After reviewing a list of past swimming dopers, Lohn wrote:
The newest predicament facing the sport is not one of rampant doping, but a complex scenario with an outcome that could be as damning. Yes, we’re discussing the Lia Thomas saga – again. It’s a debate not soon to go away, and with each passing day toward the NCAA Championships in March, the potential of Thomas racing for a Division I crown becomes a more pressing issue.
Clean Olympic swimmers who depended strictly on their conditioning felt the same way about cheating opponents as Thomas’ opponents now feel, Lohn wrote:
From a mental perspective, doping-fueled athletes also possessed an upper hand. For clean athletes, the knowledge they were headed into a race already playing catchup was a blow to the system. Questions lingered before the starting beep. How can I keep up? Is there anything I can do to negate their advantage? Why has this setting been allowed?
Thomas enjoys similar advantages.
This should sound familiar to people following the idiotic transgender movement forced on women by LGBT pressure groups and the athletic policymakers they’ve intimidated.
First, we heard from Connecticut high school girls who were cheated out of state championship sprinting medals by two boys dominating their races. They sued, and the Biden Administration’s Department of Justice threw their lawsuits out the door.
Now, the UPenn swimmers – the real women -- and their foes are crying foul. One of them told Outkick:
They feel so discouraged because no matter how much work they put in it, they’re going to lose. Usually, they can get behind the blocks and know they out-trained all their competitors and they’re going to win and give it all they’ve got.
The parents of UPenn swimmers courageously wrote a letter to the NCAA demanding this foolishness be stopped. The NCAA hasn’t yet had the decency to even respond to them. I call them courageous because anyone who stands in opposition to the LGBT cancel machine gets thoroughly trashed.
They wrote:
At stake here is the integrity of women’s sports. The precedent being set – one in which women do not have a protected and equitable space to compete – is a direct threat to female athletes in every sport. What are the boundaries? How is this in line with the NCAA’s commitment to providing a fair environment for student-athletes?
Lohn is highly concerned about what will happen if the NCAA allows Thomas to mop up the competition straight through to the national competition in March. Thomas is not just winning races, but obliterating the competition. He’s destined to deny women of the championships they deserve to determine without intrusions on their sport by men.
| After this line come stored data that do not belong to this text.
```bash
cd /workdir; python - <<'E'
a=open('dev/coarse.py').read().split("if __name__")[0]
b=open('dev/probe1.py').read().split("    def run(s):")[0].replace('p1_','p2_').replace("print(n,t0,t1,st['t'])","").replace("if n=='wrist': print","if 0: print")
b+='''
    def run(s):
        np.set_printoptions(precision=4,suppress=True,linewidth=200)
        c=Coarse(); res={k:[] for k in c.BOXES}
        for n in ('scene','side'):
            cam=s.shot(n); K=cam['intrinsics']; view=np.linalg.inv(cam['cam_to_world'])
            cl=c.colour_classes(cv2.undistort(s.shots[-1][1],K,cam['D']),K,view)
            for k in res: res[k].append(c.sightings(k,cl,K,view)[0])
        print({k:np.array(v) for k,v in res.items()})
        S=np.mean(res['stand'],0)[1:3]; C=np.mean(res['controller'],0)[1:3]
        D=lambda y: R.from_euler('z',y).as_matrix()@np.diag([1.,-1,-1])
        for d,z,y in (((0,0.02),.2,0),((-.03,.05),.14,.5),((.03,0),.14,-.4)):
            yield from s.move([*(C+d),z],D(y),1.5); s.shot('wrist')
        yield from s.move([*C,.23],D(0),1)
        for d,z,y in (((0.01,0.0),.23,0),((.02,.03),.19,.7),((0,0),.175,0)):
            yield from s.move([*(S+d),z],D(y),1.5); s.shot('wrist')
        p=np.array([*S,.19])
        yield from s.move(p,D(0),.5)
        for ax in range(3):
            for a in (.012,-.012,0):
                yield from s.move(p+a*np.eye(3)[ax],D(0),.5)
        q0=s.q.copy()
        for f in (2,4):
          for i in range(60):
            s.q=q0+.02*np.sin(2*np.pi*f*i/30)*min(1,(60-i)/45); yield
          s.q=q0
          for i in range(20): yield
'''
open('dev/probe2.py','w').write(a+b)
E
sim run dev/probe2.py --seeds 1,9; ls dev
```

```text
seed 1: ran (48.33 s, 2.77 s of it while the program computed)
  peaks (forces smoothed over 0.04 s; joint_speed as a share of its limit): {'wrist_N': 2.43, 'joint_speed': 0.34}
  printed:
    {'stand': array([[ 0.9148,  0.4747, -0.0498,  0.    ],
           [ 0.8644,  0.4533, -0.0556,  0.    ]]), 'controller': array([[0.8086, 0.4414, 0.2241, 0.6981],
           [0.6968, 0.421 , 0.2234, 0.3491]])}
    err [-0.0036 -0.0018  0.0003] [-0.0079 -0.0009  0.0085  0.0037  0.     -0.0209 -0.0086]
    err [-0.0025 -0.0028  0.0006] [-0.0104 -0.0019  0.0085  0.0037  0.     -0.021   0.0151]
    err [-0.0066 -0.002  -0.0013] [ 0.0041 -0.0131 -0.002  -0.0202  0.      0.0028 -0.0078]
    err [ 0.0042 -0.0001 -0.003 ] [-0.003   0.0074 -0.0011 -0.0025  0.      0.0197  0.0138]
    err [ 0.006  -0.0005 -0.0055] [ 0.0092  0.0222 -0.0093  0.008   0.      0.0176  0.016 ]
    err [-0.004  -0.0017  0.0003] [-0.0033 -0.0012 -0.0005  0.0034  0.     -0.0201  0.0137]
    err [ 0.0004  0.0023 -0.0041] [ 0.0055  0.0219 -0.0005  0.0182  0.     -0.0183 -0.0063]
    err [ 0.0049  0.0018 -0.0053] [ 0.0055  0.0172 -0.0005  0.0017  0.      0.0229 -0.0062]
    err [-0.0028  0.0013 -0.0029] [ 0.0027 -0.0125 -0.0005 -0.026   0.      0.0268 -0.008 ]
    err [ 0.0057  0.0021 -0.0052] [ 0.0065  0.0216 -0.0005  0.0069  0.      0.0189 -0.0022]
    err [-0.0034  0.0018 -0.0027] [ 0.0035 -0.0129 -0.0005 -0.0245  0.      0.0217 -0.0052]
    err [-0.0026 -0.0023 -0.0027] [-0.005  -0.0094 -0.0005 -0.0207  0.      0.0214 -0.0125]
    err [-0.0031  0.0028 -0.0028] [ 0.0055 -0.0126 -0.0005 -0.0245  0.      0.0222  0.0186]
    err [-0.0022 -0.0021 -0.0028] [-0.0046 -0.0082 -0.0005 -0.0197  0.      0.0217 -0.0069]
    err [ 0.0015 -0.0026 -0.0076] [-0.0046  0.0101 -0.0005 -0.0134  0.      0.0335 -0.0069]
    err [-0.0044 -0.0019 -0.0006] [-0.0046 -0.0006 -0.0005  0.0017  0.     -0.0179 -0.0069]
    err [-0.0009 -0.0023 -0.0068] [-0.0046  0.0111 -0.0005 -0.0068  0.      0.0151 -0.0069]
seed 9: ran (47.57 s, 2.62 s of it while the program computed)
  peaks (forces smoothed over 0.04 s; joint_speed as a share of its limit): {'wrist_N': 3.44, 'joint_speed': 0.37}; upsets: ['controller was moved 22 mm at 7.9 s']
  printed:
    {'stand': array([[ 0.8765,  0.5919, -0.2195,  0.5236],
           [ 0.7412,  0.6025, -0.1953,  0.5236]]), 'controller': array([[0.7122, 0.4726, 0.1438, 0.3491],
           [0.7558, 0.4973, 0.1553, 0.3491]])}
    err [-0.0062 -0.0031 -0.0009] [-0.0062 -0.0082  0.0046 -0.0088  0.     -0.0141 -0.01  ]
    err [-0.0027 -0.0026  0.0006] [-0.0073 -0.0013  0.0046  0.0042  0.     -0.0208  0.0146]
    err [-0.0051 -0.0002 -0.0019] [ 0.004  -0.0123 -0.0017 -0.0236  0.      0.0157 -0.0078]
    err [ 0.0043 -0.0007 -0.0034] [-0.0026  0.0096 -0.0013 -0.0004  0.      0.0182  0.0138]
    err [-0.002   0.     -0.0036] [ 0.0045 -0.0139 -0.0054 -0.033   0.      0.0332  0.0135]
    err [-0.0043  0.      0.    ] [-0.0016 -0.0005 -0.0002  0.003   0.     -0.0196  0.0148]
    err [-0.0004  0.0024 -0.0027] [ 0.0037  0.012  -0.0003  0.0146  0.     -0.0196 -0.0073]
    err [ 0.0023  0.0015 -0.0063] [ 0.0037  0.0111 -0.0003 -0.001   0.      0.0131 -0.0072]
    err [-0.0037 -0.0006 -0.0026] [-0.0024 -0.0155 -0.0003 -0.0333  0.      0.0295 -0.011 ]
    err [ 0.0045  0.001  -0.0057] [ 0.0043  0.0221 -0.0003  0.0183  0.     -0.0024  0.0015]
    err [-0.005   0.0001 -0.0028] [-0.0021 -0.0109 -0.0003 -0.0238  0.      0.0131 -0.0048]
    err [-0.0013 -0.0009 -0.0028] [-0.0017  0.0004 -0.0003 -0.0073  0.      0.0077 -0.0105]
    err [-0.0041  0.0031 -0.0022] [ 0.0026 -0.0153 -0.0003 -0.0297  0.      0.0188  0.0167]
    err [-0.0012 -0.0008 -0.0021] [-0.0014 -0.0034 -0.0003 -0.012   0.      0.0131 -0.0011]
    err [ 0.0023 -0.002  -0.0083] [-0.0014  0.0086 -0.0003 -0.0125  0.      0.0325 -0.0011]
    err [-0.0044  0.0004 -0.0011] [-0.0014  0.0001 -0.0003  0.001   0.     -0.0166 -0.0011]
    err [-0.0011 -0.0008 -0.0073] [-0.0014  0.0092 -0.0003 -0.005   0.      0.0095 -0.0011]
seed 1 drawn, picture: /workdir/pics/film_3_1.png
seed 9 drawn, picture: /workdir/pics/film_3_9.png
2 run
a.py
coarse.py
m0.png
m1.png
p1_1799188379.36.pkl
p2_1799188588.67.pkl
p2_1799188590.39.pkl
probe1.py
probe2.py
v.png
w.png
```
Maybe that’s what it will take to wake up the NCAA: a huge outcry from people across the nation who are not buying into this gender-bending nonsense. In recent years, the NCAA has allowed LGBT voices to goad it into punishing states, like North Carolina, for passing laws to protect the sanctity of women’s spaces.
We need more people like Lohn, the UPenn parents and opponents to bend the NCAA’s ears about this travesty.